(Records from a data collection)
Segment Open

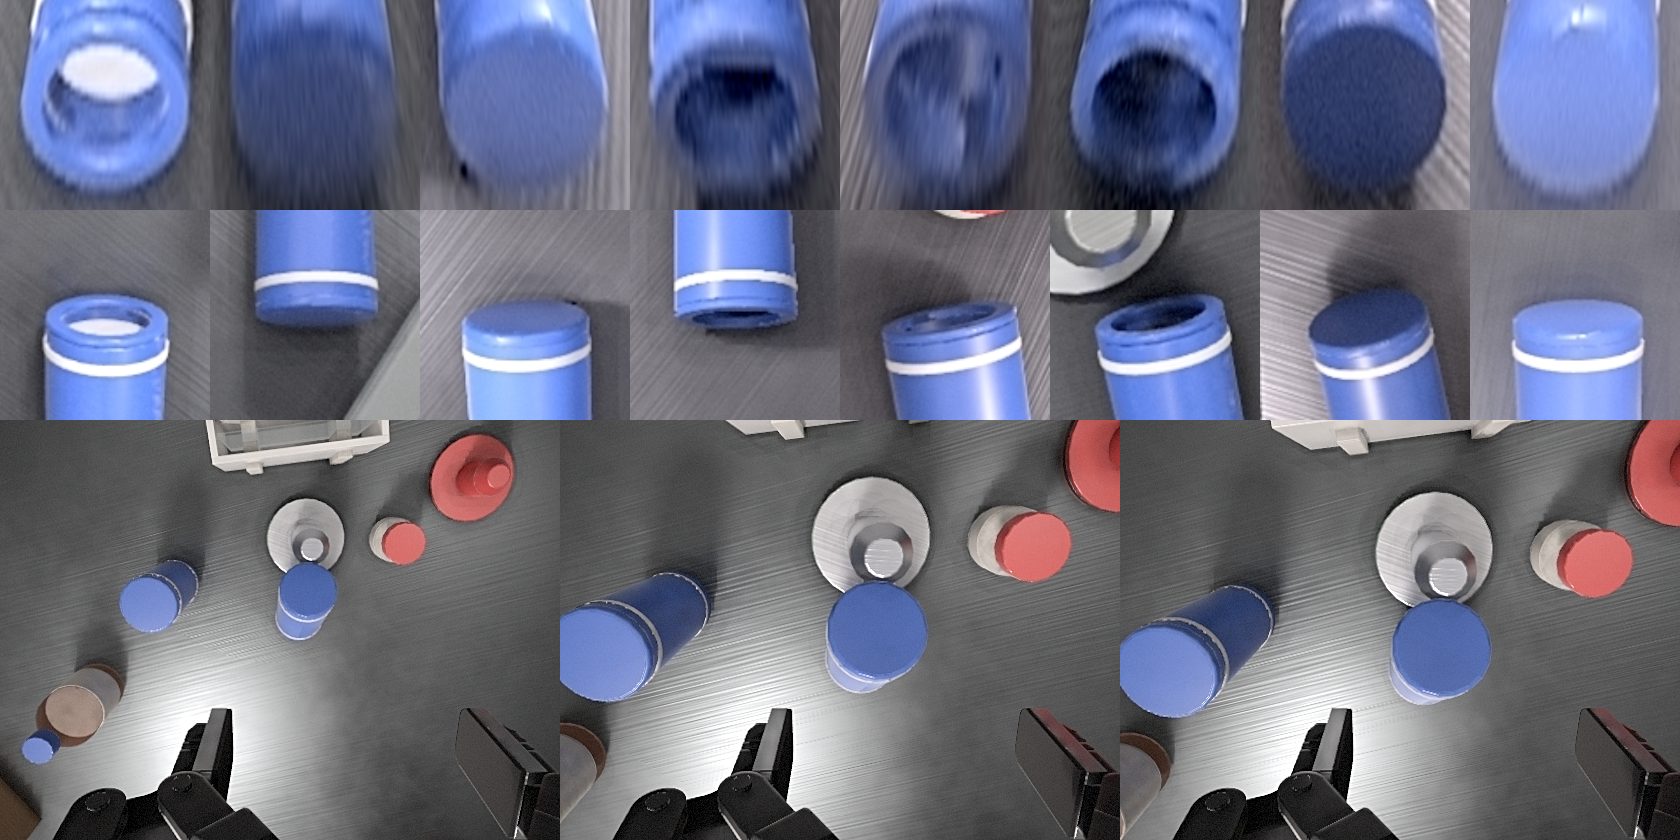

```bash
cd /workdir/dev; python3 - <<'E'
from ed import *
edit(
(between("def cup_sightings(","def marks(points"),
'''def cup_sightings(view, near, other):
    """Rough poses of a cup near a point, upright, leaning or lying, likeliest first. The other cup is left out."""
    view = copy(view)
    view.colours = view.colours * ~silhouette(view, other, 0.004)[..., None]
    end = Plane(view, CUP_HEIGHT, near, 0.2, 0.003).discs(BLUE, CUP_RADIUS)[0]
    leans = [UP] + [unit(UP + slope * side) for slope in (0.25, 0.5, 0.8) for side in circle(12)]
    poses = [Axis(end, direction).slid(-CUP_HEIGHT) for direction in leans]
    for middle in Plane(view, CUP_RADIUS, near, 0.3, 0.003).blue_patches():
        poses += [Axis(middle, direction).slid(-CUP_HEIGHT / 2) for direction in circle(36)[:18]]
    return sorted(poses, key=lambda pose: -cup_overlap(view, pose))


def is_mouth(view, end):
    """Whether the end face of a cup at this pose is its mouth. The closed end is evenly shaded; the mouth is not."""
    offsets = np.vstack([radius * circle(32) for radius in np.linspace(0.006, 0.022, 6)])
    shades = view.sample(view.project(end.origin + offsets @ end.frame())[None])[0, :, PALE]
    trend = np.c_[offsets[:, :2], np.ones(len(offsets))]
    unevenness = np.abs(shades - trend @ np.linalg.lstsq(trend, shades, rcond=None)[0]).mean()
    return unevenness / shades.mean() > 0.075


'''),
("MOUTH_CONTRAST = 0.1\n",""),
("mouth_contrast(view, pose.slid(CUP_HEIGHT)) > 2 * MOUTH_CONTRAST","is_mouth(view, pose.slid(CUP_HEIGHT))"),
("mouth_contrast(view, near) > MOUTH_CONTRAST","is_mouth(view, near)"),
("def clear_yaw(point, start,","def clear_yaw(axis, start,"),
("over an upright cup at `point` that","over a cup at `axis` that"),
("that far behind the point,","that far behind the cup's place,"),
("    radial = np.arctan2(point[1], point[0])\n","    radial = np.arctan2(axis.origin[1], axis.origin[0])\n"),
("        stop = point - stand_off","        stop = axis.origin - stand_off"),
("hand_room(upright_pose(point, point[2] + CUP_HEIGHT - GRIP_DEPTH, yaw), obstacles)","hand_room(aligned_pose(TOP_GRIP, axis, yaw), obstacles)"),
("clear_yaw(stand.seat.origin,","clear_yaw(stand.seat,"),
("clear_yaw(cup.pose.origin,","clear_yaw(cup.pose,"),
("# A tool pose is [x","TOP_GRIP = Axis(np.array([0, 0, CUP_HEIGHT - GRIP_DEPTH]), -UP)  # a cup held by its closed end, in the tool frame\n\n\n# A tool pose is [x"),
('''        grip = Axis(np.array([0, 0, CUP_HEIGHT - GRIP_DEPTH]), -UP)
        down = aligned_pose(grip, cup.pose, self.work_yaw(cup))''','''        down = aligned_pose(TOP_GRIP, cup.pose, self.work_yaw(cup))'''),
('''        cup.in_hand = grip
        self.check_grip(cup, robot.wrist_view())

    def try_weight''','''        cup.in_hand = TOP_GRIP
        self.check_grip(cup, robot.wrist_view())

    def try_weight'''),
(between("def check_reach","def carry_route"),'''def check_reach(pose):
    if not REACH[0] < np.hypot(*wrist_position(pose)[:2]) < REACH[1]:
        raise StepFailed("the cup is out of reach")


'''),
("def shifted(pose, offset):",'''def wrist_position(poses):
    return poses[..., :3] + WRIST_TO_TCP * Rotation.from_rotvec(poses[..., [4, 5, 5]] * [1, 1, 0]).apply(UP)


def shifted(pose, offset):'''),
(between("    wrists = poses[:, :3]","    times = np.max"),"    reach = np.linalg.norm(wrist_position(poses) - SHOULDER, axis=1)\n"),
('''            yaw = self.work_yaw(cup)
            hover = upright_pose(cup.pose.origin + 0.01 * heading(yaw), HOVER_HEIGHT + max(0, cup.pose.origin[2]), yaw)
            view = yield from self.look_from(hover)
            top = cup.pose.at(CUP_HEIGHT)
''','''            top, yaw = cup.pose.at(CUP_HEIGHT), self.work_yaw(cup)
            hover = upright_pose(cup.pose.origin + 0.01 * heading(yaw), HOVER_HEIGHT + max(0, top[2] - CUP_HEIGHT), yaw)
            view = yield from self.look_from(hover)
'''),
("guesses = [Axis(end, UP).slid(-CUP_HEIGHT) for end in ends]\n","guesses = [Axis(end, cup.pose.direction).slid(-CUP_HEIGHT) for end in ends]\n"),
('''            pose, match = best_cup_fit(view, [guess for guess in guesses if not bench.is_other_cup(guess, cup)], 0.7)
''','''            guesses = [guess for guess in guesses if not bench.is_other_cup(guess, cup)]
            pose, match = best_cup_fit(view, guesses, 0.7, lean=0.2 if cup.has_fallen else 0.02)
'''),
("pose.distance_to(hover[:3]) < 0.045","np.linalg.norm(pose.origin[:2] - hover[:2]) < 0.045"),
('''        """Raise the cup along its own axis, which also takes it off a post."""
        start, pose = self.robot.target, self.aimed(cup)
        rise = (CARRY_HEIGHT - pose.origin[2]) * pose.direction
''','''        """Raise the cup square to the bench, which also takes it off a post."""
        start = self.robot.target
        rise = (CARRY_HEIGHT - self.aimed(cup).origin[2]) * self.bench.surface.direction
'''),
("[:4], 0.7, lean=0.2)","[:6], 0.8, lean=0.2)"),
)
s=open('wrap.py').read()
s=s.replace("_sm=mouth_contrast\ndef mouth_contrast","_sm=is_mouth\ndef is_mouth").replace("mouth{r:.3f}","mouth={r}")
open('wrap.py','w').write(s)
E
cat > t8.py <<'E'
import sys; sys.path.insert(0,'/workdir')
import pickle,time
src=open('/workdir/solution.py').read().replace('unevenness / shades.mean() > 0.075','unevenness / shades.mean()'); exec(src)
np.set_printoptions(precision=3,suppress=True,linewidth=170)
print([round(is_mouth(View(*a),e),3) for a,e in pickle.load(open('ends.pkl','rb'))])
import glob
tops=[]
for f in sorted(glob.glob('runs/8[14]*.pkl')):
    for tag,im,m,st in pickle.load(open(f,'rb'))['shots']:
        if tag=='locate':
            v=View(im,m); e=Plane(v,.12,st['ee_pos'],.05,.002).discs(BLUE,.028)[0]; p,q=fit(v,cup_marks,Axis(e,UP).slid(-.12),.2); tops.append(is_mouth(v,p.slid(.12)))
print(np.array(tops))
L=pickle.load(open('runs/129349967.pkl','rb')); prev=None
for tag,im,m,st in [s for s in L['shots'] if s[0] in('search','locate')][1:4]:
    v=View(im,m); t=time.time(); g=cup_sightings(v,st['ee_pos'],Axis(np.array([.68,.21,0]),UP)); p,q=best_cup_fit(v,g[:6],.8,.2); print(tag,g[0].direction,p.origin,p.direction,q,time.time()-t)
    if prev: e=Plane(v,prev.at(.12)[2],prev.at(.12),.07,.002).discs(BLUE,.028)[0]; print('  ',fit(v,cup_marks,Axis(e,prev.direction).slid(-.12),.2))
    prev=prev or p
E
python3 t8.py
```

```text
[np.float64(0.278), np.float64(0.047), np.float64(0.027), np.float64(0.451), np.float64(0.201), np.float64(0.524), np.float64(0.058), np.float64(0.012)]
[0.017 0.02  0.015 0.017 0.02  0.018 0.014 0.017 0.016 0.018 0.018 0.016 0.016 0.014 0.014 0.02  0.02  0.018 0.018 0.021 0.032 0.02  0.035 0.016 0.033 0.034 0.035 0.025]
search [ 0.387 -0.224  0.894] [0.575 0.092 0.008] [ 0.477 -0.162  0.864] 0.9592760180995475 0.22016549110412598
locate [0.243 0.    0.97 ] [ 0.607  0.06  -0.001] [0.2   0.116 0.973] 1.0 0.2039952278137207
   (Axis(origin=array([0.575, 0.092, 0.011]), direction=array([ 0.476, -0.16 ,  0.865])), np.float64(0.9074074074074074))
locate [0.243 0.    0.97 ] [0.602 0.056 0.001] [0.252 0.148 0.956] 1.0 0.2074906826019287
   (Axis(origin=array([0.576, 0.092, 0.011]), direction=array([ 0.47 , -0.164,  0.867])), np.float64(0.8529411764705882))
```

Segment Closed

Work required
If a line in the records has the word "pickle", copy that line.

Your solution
import pickle,time
print([round(is_mouth(View(*a),e),3) for a,e in pickle.load(open('ends.pkl','rb'))])
    for tag,im,m,st in pickle.load(open(f,'rb'))['shots']:
L=pickle.load(open('runs/129349967.pkl','rb')); prev=None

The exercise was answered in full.